Comprised of students from the School of Architecture, University of Florence, Il Marchingegno company exposes, in the castle courtyard, the multimedia concerns, the restlessness regarding the dissolution of artistic boundaries, and the expansion boost towards noninstitutional territories that marked their generation. Escaping the conventional space of the theater or the white cube, they choose the medieval building as a stage and intervention area to be redesigned with events and beam lines.
In dialog with this memory space, the geometries architected by Cesare Pergola, Giancarlo Cauteruccio, and Tomaso Tommasi become allegories of the Renaissance window—or painting. Observed in the light of the Treaty by Leon Batista Alberti, the fluorescent tubes of Cubo offer themselves as windows through which to perceive fragments of the world: a motorcycle, a table circled by two people who seem to talk.

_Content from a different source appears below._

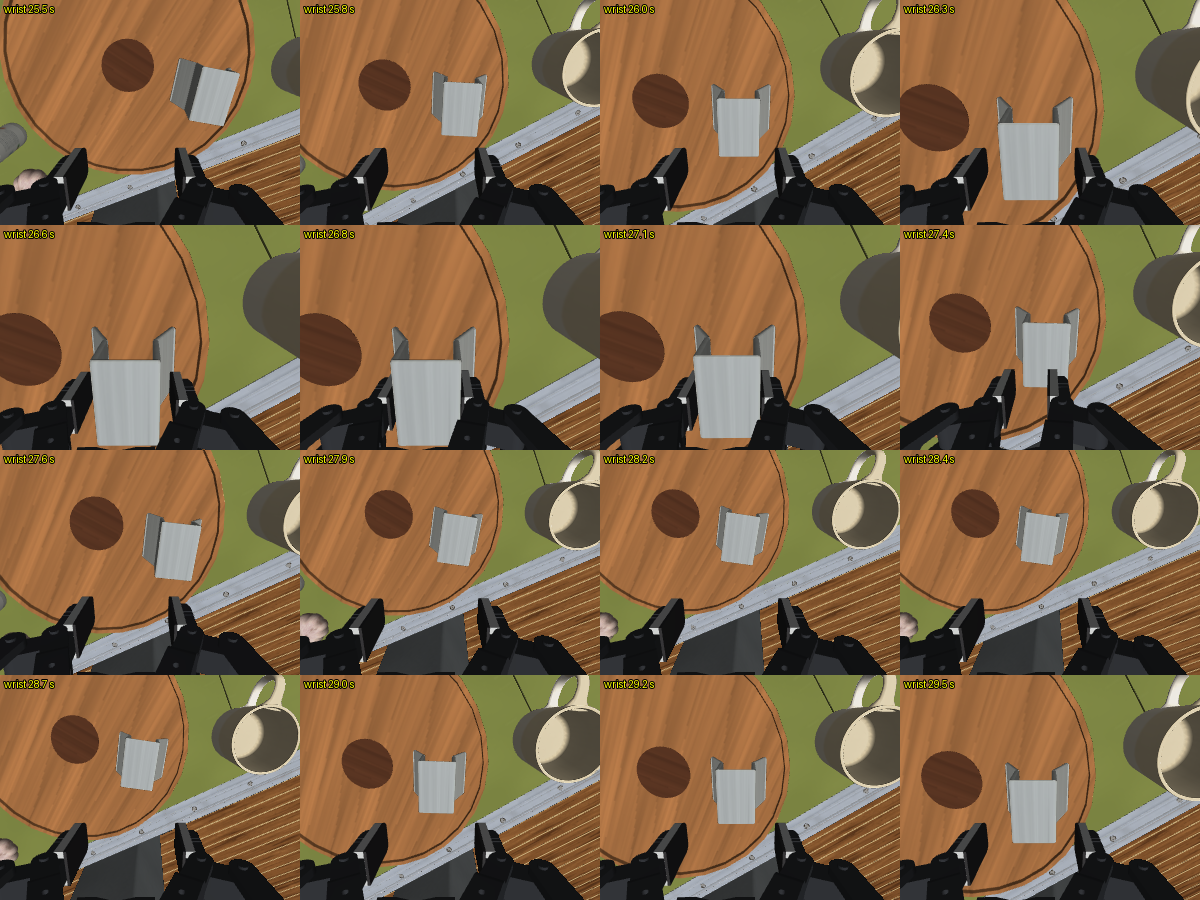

However, these fragments are not behind the windows, not even framed by them—as is required by the laws of perspective—in order to create the illusion of three-dimensionality. They are the reality. They go over the frames, overflowing out of the picture, stating the principles that gained momentum in the 1970s: performance as the art of reality.

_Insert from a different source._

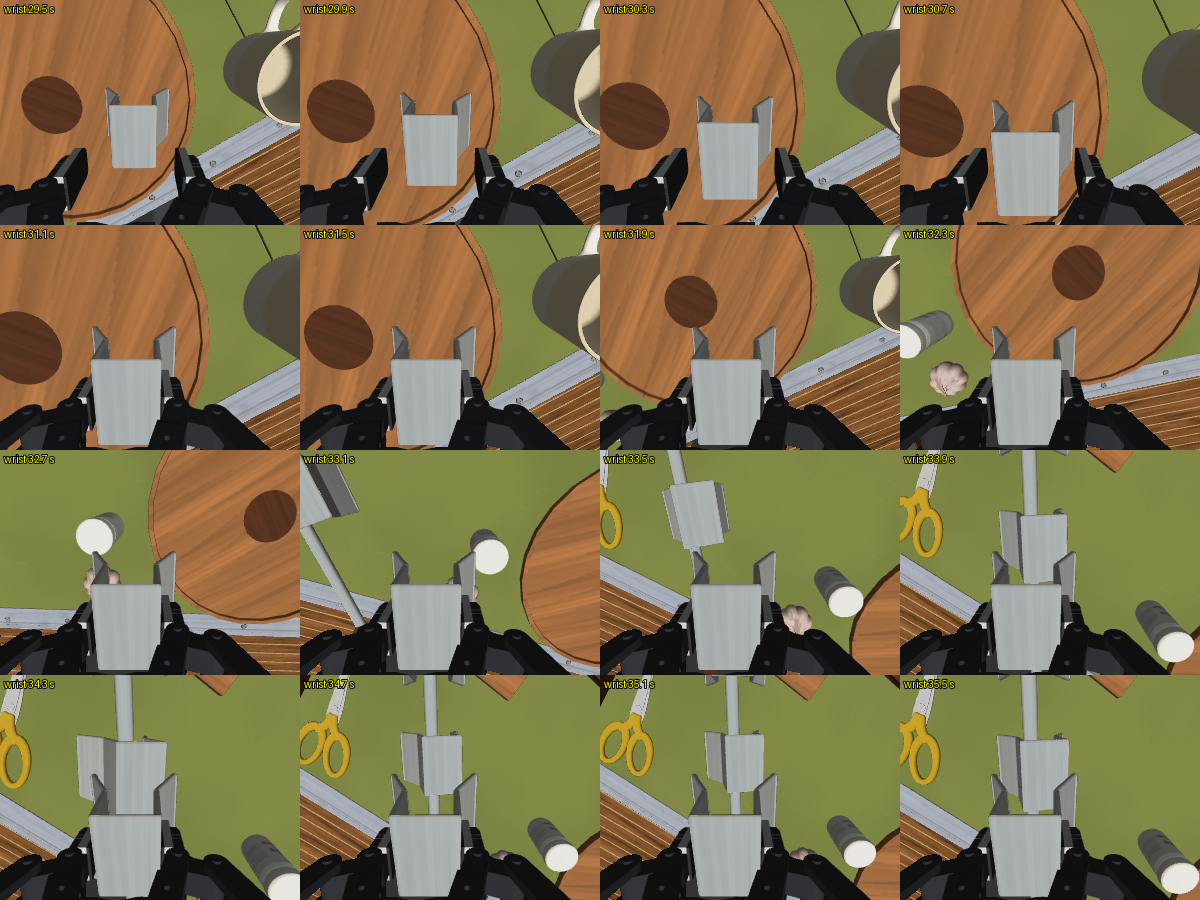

It is from this conceptual base—and from his graduation with a thesis on Sensory Architecture—that Pergola would develop, over the following decades, a series of works focused on the relationship between body, landscape, and architecture. Some technical fundamentals of Renaissance art—the conversion of space into a measurable entity and Man’s positioning as a reference and measure of all things in the world—would return to the spotlight in series like Matemática da Paisagem and Medida do corpo.

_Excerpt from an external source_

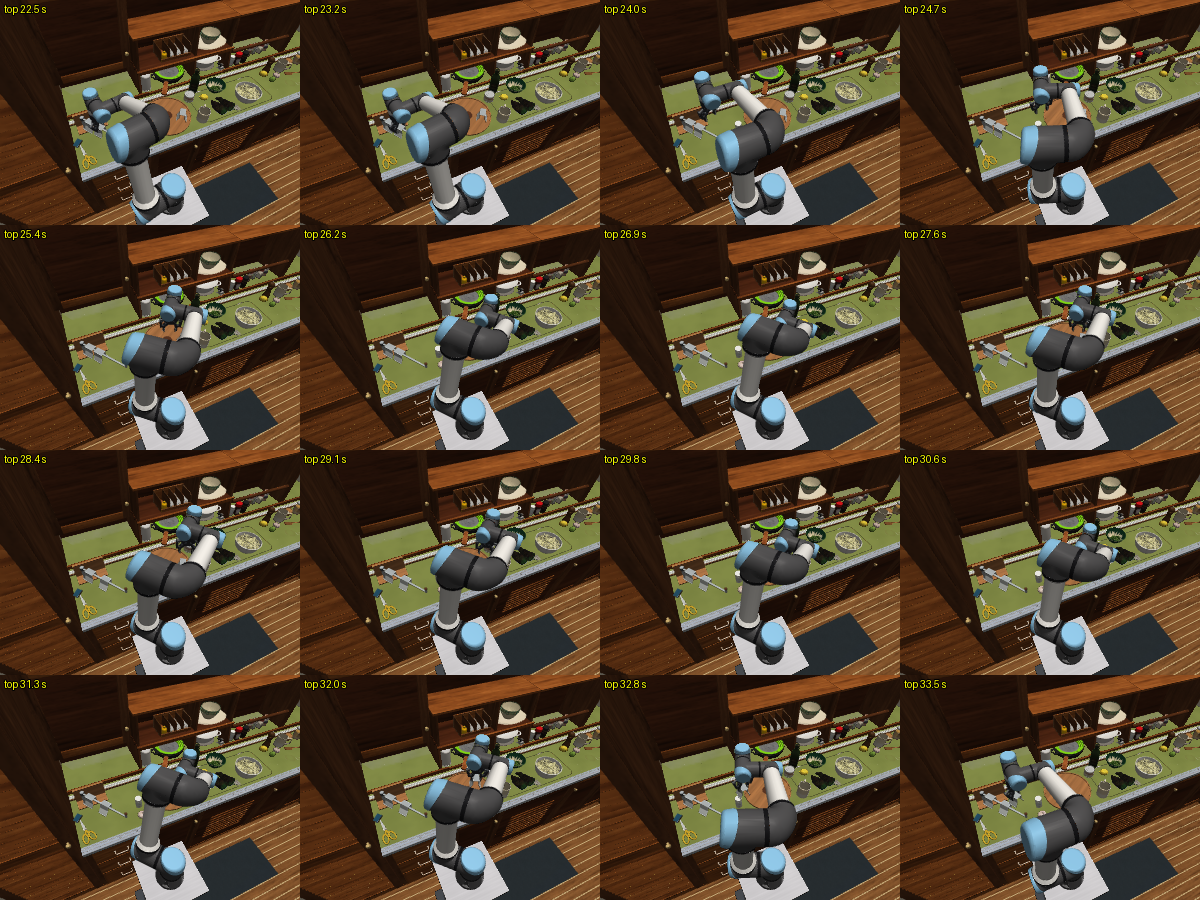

But it is in the performance Fuori Quadro (1979), staged still in the School of Architecture context, in Italy, in which luminous squares get hit and dismantled by a moving car, that the artist elaborates and summarizes his theater of the real. The same spur to break the framework and the illusion of reality is also present in the performative installation Infinito (1980), performed at a theatrical center in Florence, where stage and audience reverse positions, and the event revolves around the words Sky, Ocean, and Desert.
The broken frames in the Italian perfor-mances reappear now reconfigured in the photographic series Fantasma rupestre (2014), which documents a cube, a globe, a diagram, and various figurations, projected onto the rocks and the forests on the outskirts of Paraty, where the artist lives currently.
Between the open-air theater at the Castello dell’Imperatore and the phantasmagoria in the natural evening landscape of Paraty, there is a shortcut. At the Castello, fragments of the world take on cryptic contours, perhaps even metaphysical, insofar as they earned a certain suspension aura between the bright and dark artificial lighting. In the Atlantic Forest, the events are effectively transmuted into light and shape. Especially when the events are no longer abstract or figurative drawings and become words, as in the images of the series Atmospheric Events (1980–2014).
Released over the landscape, the words thunder, storm, and hurricane are shadows of natural phenomena and libertarian instincts, whose power is captured by the camera and again bounded by the frame, since photography is their final form here.